Social interaction implies language use. Target language use refers to production and reception of the target language on the part of teachers and students, that is, what they say, hear, read, write, and view. Littlewood [35] has argued that the goal of language learning is to help ‘learners become independent from their teachers in their learning and use of language’. According to this argument, teaching should be geared towards students making increased use of the target language. Little [36] has argued for ‘an understanding of language learner autonomy in which the development of learner autonomy and the growth of target language proficiency are not only mutually supporting but fully integrated with each other’. For this to happen, it would be essential that teachers and students make use of the target language as far as is feasible, in all aspects of teaching and learning. By implication, language teachers would need to have a high level of target language proficiency.

Hymes [37] conceptualised communicative competence as involving language use in social context, and this led the way for Canale and Swain to conceptualise competence in four stages:

  1. Grammatical competence, that is, knowledge of lexical items, rules of morphology, syntax, sentence grammar, semantics, and phonology [38];

  2. Socio-linguistic competence, that is, rules of language use in context;

  3. Discourse competence, that is, organisation features of spoken and written texts that involve cohesion [39] and coherence [40];

  4. Strategic competence, that is, the learners’ capacity to communicate using (a) verbal and non-verbal strategies to compensate for any breakdown in communication or memory loss and (b) to enhance communication (e.g. slow speech) [41].

Long’s interaction hypothesis holds that that ‘comprehensible input’ (language and concepts that are mostly understandable to the learner) ‘is the result of modified interaction (modifications made by the native/proficient second language speaker to create comprehensible input)’ [42, 43]. Authentic language input and social interaction are, therefore, essential.

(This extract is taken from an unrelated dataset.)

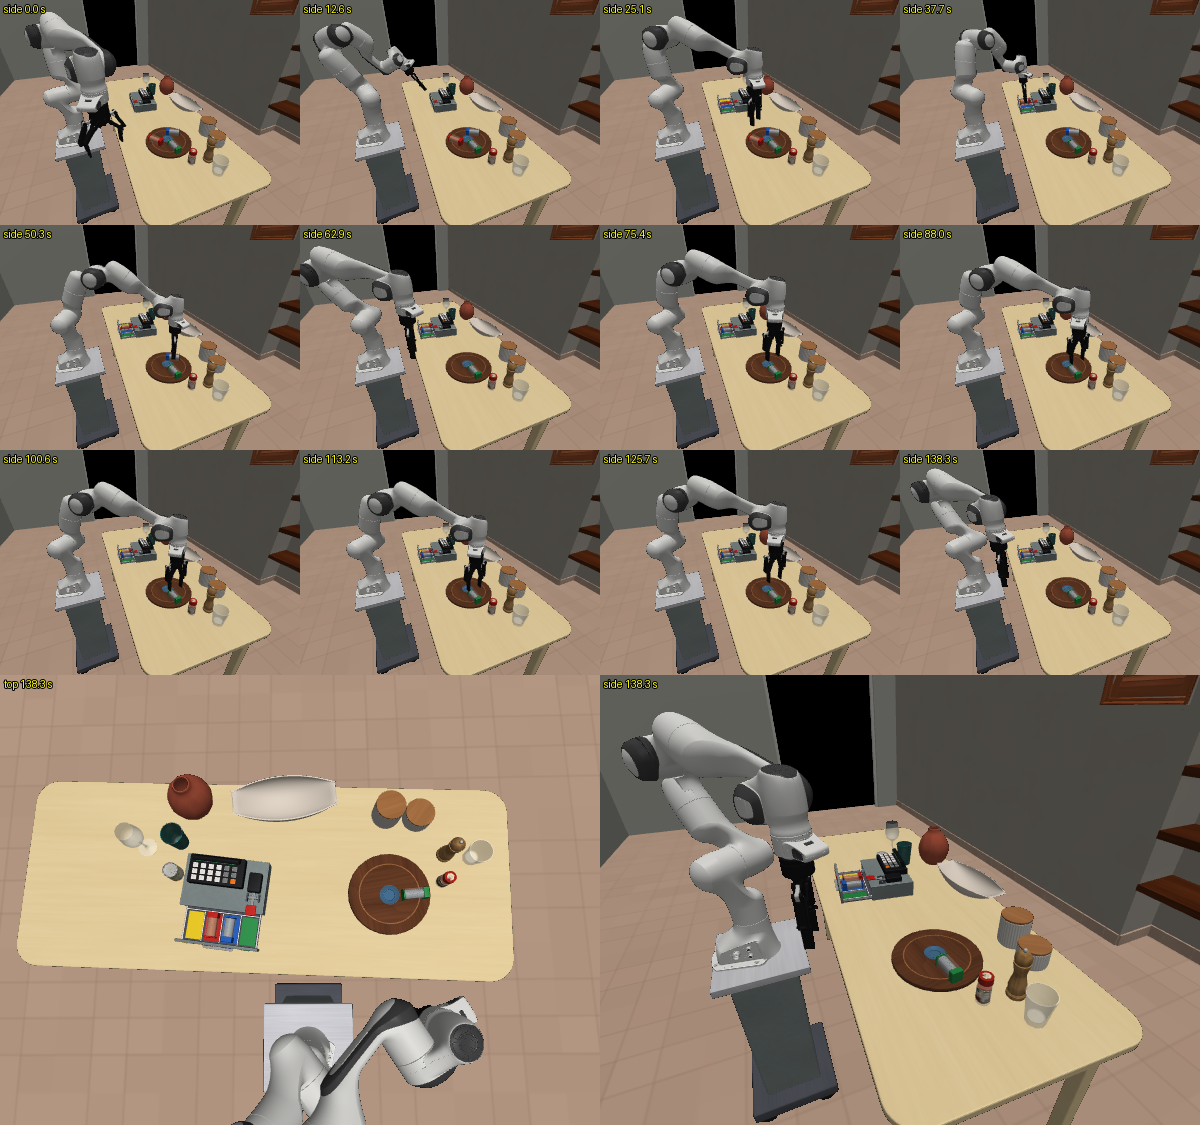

Research suggests that when learners are exposed to large amounts of comprehensible input they are engaged in meaning-making and learn to understand and retain what they hear and to use it to express their messages. Later, under ‘transformative pedagogy’, we shall see how intercultural competence complements communicative competence.

4.6 (Meta)cognition and metalanguage

Wenden [44] defines metacognitive knowledge as ‘the stable, stateable, and sometimes fallible, knowledge learners acquire about themselves as learners and about the learning process’ and as ‘a rich knowledge base’ that is necessary. According to Pritchard [45], it is ‘the knowledge that an individual has about their own cognition, which can be used to consider and to control their cognitive processes’.

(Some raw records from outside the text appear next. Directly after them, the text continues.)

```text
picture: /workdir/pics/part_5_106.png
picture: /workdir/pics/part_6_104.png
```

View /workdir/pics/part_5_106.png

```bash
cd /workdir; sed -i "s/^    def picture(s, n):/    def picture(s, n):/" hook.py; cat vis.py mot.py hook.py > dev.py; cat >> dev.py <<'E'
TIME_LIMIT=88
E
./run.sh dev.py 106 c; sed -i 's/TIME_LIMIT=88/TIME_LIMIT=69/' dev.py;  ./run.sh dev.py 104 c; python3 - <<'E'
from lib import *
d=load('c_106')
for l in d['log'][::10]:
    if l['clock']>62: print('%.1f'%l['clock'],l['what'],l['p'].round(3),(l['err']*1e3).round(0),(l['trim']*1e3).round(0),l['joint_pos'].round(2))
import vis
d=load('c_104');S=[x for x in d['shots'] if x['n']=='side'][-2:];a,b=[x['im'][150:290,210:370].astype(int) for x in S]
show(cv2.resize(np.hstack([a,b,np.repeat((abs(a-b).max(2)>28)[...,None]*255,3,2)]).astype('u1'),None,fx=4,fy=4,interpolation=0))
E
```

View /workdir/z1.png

Bruner’s notion of scaffolding is associated with Vygotsky’s Zone of Proximal Development [27]. Bruner [46] has described scaffolding as a ‘process of “setting up” the situation to make the child’s entry easy and successful and then gradually pulling back and handing the role to the child as he becomes skilled enough to manage it’. He has argued that when learners ‘work collaboratively to solve problems they are most likely to exercise and further develop the “metalinguistic function” that Barnes [47] has argued, mediates between “school knowledge” and the “action knowledge” they bring with them to the classroom’. Barnes understands ‘school knowledge’ as ‘the knowledge someone else presents to us’ and ‘action knowledge’ as ‘that view of the world in which our actions are based’ [47]. Metalanguage enables students to make use of the target language as a thinking tool and therefore supports them in developing target language proficiency.

Deci [48] has argued that striving for competence and autonomy together leads towards ongoing learning and that interpersonal contexts are important in order that autonomy can develop. With the ingredients of:

  1. understanding how to go about achieving goals,

  2. feeling competent at the activities and tasks,

  3. having support of social interaction, and

  4. people will be able to set their own goals, develop their own standards, monitor their own progress, and attain goals.

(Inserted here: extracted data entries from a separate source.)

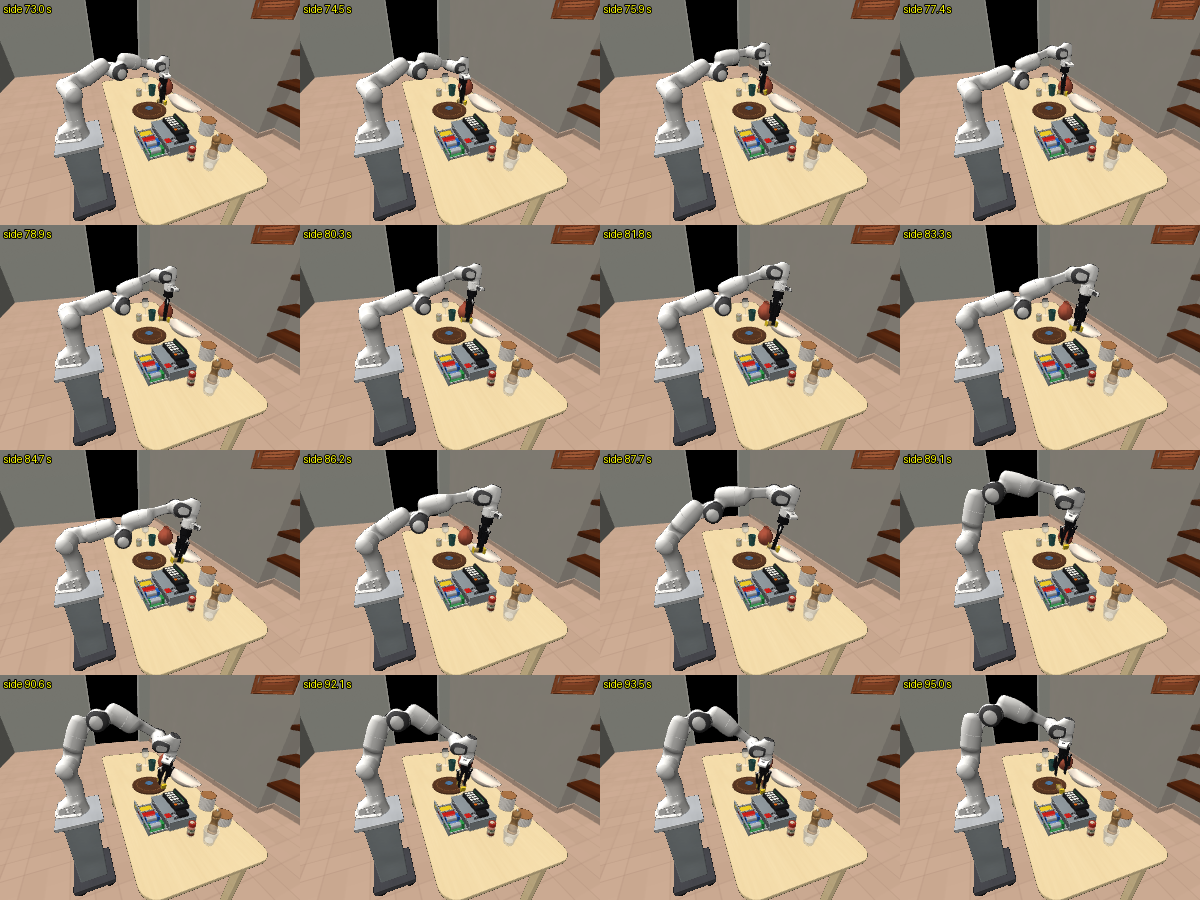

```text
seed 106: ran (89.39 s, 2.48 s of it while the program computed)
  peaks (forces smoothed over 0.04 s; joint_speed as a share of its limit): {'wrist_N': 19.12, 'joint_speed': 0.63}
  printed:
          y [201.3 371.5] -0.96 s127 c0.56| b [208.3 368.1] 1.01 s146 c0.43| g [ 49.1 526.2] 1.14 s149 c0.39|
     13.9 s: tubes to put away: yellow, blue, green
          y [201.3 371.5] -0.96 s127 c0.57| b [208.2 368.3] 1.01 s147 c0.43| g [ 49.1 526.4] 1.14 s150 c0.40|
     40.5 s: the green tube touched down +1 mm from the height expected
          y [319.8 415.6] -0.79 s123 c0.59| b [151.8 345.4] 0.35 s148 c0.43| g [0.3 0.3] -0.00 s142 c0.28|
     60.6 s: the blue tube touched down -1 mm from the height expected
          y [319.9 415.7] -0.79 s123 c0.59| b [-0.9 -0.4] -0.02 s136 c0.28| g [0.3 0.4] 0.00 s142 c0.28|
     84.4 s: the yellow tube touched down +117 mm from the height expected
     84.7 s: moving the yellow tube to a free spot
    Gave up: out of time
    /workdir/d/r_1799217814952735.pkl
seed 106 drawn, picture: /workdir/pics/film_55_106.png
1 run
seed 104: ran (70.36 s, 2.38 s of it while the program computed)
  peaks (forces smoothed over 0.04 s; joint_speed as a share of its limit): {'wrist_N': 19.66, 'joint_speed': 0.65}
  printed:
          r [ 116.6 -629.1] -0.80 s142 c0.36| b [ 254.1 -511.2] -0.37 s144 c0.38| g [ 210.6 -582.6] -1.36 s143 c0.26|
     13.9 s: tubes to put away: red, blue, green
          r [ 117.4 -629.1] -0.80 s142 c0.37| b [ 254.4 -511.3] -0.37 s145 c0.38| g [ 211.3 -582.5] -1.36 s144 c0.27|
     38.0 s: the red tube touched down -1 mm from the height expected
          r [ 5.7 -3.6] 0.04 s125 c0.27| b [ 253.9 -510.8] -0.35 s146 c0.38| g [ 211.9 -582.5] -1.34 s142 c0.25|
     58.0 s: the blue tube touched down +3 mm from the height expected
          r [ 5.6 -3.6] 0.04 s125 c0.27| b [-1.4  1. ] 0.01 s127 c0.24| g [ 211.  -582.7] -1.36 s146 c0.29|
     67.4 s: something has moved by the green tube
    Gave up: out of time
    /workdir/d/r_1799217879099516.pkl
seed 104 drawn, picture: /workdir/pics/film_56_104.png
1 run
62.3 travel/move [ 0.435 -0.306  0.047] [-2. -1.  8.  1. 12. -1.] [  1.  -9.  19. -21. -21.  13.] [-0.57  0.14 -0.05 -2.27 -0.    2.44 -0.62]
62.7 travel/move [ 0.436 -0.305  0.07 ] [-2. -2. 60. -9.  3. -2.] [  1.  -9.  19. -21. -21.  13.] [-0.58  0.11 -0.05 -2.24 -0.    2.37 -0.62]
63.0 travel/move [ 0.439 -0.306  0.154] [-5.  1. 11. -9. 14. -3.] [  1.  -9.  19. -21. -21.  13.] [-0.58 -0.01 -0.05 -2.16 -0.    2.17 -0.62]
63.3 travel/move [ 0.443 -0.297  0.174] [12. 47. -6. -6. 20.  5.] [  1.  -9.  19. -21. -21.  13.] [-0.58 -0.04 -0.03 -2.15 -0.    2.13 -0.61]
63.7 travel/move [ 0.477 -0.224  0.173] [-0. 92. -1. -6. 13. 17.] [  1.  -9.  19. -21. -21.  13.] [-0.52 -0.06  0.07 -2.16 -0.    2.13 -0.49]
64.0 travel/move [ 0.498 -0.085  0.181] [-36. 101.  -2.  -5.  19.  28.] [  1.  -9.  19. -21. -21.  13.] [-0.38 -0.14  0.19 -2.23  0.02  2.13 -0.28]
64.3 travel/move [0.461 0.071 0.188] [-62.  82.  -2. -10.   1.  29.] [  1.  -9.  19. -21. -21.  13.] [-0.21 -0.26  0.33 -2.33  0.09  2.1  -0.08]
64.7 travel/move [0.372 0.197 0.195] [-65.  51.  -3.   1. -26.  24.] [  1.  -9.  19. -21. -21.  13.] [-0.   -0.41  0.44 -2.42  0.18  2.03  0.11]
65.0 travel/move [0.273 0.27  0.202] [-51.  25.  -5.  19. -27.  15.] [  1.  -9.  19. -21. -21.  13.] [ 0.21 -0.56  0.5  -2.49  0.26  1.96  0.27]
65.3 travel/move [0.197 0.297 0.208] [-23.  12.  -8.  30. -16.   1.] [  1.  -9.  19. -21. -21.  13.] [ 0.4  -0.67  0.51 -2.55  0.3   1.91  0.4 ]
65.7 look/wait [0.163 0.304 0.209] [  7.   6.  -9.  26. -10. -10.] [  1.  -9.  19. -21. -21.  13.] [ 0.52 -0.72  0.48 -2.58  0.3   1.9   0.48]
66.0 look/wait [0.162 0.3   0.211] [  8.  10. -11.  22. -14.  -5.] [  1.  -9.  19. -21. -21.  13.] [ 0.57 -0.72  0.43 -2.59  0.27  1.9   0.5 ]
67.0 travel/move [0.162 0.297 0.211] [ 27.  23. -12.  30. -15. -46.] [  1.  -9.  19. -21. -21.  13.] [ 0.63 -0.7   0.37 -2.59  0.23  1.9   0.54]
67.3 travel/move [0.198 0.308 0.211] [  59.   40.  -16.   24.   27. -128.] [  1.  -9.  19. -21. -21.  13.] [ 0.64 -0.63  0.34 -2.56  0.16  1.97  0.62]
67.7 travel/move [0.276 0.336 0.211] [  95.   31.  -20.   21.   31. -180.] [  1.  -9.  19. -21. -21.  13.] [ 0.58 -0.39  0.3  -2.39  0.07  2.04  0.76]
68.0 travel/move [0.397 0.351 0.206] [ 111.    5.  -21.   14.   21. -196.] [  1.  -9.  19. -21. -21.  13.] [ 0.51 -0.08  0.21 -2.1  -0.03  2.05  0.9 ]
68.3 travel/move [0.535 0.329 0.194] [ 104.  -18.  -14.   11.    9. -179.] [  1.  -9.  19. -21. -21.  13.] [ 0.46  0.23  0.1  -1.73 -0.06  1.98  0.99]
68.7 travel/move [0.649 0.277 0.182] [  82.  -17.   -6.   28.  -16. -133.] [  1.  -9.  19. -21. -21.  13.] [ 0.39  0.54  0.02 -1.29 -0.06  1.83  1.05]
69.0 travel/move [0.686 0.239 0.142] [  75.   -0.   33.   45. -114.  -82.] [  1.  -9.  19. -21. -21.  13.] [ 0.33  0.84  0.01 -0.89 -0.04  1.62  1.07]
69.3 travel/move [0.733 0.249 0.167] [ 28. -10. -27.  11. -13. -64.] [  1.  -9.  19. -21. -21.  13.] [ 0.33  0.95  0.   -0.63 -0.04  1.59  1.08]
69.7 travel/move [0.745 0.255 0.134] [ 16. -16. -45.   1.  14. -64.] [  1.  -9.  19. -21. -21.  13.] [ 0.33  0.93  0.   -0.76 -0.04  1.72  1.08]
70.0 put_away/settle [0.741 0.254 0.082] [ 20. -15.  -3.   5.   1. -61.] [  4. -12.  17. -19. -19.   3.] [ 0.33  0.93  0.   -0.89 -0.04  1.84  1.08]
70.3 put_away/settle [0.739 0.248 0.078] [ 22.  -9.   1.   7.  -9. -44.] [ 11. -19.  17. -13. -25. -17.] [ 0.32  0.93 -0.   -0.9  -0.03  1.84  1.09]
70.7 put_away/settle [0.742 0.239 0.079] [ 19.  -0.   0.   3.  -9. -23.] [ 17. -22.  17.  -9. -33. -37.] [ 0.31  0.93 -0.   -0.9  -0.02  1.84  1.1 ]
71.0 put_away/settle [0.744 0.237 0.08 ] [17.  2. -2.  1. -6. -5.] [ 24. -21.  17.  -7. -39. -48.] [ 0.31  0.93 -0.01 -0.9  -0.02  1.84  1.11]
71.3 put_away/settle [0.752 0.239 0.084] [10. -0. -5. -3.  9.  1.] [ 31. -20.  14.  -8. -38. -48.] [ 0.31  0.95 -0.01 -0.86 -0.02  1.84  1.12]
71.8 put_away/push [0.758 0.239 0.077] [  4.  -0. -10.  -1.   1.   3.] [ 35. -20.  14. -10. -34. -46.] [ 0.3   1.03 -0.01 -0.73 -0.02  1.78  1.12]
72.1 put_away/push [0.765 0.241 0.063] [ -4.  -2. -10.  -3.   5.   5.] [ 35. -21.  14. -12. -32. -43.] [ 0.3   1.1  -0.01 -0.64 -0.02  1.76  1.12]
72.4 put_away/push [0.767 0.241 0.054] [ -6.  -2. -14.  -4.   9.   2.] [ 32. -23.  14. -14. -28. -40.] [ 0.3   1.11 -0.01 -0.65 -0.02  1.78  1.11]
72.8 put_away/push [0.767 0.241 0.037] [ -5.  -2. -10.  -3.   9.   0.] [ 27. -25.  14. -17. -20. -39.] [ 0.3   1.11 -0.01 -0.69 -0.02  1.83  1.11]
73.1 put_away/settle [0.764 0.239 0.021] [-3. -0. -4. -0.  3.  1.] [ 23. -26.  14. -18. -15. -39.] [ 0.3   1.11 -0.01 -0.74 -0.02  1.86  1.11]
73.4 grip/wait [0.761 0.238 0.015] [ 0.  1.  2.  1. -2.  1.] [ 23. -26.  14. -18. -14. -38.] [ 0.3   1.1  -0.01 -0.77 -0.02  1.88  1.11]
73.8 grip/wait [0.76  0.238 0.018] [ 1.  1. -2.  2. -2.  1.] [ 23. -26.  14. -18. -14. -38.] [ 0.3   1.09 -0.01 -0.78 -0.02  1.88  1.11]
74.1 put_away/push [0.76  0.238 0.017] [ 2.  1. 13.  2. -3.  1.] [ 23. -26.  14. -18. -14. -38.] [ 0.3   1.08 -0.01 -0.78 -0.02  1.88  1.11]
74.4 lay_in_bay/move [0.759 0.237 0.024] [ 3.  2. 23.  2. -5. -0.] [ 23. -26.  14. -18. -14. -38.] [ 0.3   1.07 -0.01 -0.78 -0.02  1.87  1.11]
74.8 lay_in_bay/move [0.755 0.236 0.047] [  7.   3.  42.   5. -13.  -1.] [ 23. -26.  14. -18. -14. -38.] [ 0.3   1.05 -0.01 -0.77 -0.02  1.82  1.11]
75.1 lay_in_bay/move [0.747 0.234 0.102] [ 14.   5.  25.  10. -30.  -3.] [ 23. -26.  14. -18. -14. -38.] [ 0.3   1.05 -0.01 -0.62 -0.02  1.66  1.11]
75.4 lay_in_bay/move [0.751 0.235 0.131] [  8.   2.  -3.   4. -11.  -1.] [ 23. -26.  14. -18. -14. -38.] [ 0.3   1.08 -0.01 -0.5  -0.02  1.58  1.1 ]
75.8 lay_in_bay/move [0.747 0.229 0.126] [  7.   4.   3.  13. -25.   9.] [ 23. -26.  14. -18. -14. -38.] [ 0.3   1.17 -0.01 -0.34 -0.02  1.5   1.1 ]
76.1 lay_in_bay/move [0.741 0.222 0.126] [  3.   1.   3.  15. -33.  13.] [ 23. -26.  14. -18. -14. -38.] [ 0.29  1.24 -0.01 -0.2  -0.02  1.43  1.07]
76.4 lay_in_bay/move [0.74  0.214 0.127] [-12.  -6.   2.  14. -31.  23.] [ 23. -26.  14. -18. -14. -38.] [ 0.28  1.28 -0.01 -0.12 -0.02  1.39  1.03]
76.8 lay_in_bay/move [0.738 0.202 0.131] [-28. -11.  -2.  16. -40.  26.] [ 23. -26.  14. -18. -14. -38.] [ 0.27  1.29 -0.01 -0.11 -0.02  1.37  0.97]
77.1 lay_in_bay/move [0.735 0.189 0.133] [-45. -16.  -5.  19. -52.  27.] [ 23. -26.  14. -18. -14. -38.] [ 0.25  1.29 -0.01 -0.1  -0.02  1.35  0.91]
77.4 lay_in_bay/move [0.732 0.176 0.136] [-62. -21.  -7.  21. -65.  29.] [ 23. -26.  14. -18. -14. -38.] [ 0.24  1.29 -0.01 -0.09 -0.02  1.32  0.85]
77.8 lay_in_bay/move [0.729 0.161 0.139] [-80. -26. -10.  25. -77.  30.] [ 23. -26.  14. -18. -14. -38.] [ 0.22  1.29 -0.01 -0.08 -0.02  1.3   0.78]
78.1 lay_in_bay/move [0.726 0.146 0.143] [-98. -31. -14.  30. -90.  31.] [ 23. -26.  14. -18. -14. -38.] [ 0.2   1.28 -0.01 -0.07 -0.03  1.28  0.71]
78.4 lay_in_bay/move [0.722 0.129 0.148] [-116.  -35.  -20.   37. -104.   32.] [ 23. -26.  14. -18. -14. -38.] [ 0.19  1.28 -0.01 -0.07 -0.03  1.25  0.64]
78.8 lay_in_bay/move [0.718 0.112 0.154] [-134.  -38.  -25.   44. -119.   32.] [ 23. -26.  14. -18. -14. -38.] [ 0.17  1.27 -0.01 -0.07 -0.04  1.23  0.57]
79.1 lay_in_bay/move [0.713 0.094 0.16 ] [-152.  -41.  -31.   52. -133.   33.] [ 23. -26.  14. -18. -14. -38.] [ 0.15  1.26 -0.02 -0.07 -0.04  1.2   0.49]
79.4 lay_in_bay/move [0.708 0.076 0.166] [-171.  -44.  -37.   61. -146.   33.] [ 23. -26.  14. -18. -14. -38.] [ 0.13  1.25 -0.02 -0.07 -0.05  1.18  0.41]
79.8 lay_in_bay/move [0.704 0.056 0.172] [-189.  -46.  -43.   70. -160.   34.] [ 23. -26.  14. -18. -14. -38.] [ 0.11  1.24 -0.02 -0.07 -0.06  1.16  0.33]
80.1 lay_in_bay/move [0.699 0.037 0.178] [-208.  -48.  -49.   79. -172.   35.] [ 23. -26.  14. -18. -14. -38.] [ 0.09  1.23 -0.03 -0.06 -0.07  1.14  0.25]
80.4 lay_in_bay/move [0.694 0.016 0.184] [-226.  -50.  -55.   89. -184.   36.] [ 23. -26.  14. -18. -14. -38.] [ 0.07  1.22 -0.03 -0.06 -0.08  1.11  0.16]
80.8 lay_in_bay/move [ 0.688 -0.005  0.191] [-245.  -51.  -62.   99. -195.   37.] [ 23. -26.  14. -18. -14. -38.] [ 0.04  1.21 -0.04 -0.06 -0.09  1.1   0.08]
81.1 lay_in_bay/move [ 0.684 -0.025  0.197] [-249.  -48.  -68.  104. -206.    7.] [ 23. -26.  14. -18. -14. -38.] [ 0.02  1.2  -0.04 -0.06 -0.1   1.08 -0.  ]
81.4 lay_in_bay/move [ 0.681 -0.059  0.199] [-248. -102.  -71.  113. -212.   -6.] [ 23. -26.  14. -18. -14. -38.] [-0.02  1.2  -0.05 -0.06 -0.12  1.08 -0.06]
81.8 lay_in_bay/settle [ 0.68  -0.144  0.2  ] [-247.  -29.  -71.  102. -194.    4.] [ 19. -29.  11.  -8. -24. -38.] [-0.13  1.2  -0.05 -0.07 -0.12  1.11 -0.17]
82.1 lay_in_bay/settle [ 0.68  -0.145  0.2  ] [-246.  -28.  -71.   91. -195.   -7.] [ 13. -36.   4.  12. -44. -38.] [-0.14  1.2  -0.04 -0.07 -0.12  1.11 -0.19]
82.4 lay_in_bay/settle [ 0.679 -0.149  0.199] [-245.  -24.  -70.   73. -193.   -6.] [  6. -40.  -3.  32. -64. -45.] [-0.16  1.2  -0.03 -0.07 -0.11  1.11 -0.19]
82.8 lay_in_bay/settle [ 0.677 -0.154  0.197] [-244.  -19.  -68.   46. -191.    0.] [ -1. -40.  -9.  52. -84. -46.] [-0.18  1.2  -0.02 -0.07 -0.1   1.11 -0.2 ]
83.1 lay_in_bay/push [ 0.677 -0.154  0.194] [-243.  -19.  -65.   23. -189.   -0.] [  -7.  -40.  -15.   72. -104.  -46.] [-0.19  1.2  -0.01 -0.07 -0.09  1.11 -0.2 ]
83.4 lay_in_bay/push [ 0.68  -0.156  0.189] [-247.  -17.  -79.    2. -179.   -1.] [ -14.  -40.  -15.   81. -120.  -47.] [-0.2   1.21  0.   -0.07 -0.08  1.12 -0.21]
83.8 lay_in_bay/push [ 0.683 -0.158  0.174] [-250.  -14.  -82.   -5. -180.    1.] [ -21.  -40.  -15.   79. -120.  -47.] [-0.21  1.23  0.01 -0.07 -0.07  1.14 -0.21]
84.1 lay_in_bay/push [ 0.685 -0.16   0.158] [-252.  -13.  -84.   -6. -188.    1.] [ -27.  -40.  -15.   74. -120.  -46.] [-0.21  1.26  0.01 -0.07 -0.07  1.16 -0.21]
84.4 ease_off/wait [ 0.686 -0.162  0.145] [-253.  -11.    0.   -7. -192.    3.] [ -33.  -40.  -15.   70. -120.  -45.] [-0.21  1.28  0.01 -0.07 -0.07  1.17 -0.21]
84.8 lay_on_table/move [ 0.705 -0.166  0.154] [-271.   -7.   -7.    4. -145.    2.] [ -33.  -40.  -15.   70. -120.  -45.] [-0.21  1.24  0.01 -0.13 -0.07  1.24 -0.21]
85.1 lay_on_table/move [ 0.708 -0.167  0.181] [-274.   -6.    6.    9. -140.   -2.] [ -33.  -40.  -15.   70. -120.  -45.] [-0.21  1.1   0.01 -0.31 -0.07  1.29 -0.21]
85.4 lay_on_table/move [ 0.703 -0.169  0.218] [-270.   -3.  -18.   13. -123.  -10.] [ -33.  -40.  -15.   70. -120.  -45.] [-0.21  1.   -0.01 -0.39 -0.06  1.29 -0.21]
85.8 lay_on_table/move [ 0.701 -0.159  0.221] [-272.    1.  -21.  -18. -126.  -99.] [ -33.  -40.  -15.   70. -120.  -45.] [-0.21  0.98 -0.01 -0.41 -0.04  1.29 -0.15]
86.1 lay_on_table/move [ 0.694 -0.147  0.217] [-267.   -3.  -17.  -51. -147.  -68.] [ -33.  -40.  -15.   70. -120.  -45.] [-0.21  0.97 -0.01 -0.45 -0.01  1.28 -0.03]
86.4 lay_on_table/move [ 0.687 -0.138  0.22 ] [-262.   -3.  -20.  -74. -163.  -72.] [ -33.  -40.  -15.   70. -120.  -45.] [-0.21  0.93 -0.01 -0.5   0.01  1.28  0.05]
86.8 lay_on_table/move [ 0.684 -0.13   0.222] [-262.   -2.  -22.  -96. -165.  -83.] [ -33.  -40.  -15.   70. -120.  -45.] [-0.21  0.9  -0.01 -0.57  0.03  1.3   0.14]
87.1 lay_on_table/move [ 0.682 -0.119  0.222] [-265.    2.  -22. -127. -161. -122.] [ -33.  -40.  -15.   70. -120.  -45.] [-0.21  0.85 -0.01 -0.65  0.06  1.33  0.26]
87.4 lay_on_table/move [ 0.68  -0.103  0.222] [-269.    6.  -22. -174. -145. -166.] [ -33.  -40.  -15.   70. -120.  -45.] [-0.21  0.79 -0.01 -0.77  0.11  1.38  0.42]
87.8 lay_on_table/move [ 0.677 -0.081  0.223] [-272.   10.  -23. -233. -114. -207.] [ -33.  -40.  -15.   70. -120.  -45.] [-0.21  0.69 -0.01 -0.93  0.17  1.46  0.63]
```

Ridley [49] has defined reflection as ‘cognitive processes of which the speaker/writer is potentially aware’. Involvement by student-teachers and students in refection would support them in developing the capacity to accept responsibility for teaching and learning.

O’Malley and Chamot [50] offer three categories of strategies that support autonomous learning, which are as follows:

  1. Cognitive strategies (e.g. analysing, ordering and classifying material, note-taking, deducing, inferring, and summarising);

  2. Metacognitive strategies, understood as reflecting on the learning process (e.g. planning, monitoring, and evaluating learning);

  3. Socio-affective strategies relate to how learners interact with one another and control themselves in order to improve their learning.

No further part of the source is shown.